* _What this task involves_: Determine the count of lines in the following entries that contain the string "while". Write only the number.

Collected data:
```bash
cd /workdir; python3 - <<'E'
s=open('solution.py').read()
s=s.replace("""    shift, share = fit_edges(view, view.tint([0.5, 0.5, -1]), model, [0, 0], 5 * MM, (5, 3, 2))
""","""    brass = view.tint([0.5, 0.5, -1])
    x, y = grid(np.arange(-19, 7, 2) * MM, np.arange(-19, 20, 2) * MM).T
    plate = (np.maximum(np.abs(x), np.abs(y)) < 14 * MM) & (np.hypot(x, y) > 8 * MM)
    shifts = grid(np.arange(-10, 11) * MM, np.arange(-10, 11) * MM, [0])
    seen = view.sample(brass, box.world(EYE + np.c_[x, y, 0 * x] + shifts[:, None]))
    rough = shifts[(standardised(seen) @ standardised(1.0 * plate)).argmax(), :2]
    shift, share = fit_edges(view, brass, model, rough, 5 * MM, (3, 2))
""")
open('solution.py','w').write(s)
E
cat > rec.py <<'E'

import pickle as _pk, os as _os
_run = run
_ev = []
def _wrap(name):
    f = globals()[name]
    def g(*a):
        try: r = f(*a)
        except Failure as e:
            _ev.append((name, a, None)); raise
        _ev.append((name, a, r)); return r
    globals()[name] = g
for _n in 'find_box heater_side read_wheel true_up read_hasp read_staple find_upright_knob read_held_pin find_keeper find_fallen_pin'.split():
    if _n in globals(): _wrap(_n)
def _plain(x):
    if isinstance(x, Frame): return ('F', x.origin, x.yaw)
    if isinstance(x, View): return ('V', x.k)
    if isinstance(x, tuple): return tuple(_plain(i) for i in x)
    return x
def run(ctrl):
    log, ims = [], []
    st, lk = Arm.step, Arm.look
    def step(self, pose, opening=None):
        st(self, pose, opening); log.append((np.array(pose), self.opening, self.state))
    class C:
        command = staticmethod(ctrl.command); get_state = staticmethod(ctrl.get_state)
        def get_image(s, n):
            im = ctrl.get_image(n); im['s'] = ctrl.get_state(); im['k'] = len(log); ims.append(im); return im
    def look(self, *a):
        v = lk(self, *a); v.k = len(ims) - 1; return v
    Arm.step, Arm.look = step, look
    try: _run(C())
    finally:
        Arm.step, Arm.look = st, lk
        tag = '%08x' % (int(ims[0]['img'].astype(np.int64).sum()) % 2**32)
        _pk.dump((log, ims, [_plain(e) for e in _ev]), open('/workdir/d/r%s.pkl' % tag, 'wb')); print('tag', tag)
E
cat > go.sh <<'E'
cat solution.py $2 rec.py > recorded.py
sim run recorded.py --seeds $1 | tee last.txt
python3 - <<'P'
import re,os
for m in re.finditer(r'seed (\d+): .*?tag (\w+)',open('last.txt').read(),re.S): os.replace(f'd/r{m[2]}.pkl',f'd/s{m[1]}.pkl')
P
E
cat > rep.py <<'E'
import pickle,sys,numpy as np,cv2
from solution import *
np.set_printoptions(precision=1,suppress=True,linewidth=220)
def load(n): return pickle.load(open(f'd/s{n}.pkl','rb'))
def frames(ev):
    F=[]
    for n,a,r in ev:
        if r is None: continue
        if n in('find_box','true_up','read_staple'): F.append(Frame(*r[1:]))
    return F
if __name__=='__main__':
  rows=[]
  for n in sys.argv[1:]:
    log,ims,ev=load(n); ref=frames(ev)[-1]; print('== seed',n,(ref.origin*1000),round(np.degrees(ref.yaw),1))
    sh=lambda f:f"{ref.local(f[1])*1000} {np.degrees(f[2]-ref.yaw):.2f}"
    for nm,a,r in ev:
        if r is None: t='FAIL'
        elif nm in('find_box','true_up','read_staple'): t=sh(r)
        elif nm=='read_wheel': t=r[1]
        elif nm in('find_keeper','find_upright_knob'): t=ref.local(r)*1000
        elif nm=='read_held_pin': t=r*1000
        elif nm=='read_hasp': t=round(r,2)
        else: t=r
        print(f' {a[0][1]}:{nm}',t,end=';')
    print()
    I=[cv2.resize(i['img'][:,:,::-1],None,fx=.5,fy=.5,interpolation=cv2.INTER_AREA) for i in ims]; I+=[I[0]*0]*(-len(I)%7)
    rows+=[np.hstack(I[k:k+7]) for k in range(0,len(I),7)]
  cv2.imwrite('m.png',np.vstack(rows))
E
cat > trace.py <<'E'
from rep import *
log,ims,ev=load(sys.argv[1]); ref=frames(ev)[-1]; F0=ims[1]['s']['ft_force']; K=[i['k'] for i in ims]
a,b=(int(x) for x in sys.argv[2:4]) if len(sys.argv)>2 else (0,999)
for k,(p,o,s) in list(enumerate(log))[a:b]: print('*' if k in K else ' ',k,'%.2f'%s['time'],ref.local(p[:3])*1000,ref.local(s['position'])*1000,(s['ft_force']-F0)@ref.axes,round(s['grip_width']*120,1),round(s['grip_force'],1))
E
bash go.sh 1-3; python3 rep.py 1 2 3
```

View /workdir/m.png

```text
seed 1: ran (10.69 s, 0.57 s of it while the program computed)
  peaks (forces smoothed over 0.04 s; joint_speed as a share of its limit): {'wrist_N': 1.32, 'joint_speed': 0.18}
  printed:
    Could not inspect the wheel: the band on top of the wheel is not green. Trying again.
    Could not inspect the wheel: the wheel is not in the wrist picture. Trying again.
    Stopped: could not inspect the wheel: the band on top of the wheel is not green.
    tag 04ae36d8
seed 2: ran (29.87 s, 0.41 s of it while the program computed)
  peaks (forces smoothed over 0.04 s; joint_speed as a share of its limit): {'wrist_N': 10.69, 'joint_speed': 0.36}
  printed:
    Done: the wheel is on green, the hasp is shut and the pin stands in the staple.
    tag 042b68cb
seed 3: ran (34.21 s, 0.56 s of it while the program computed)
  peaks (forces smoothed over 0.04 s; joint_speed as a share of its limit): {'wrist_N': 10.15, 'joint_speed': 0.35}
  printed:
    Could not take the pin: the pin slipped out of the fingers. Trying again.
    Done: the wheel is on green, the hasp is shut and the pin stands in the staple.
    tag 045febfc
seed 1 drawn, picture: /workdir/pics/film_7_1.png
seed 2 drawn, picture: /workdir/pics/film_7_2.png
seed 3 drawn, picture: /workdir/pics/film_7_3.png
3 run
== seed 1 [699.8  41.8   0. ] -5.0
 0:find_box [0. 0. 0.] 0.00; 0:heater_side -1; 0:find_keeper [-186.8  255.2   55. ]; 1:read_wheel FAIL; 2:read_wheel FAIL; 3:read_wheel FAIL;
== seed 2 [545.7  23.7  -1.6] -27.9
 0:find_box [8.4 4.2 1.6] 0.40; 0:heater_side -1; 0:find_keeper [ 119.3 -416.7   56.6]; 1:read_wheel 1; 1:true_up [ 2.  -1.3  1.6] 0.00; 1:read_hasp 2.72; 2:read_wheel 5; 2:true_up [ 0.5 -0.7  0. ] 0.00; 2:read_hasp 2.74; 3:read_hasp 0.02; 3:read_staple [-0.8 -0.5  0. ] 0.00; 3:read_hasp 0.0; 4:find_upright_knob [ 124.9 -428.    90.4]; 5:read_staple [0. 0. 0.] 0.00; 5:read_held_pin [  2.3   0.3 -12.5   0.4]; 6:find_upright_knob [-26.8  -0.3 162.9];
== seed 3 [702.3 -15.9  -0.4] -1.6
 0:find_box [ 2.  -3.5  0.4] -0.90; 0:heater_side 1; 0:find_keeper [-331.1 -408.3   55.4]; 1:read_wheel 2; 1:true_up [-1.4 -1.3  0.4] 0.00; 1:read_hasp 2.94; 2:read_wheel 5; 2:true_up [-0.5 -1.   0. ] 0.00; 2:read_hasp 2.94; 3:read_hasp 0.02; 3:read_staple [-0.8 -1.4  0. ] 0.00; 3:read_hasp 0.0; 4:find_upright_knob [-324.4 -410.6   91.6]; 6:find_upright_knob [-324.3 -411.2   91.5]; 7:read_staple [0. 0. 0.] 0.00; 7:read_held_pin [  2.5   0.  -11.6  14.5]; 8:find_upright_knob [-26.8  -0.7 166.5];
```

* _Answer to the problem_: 3